5. Antropologi Pisikologi Pertama kali dibangun di Amerika
Serikat pada tahun 1920-an, pada mulanya disebut “kebudayaan dan kepribadian”.
Antropologi psikologi mengekspresikan dirinya kedalam tiga hal besar : hubungan
antara kebudayaan manusia dan hakikat manusia, hubungan antara kebudayaan dan
individu, dan hubungan antara kebudayaan dan kepribadian khas masyarakat.

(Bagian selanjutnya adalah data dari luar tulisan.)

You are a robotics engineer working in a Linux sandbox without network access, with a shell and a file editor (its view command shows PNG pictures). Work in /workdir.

Penelitian dalam antropologi psikologi terutama terletak pada konsep-konsep dan
teknik-teknik yang dikembangkan dalam psikologi. Kedua tokoh kunci dalam
sejarah paradigma ini adalah Margaret Mead (1928) dan Ruth Benedict (1934).
Paradigma ini masih cukup berpengaruh hingga pertengahan tahun 1980-an, tetapi
kemudian surut setelah itu.
6. Strukturalisme Paradigma ini dibangun oleh ahli
antropologi Perancis Claude Levi-Strauss (1963;1976). Strukturalisme adalah
strategi penelitian untuk mengungkapkan struktur pikiran manusia-yakni,
struktur dari poses pikiran manusia-yang oleh kaum strukturalis dipandang sama
secara lintas budaya. Strukturalisme berasumsi bahwa pikiran manusia senantiasa
distrukturkan menurut oposisi binari, dan kaum strukturalis mengklaim bahwa
oposisi-oposisi tersebut tercermin dalam berbagai variasi fenomena kebudayaan,
termasuk bahasa, mitologi, kekerabatan, dan makanan.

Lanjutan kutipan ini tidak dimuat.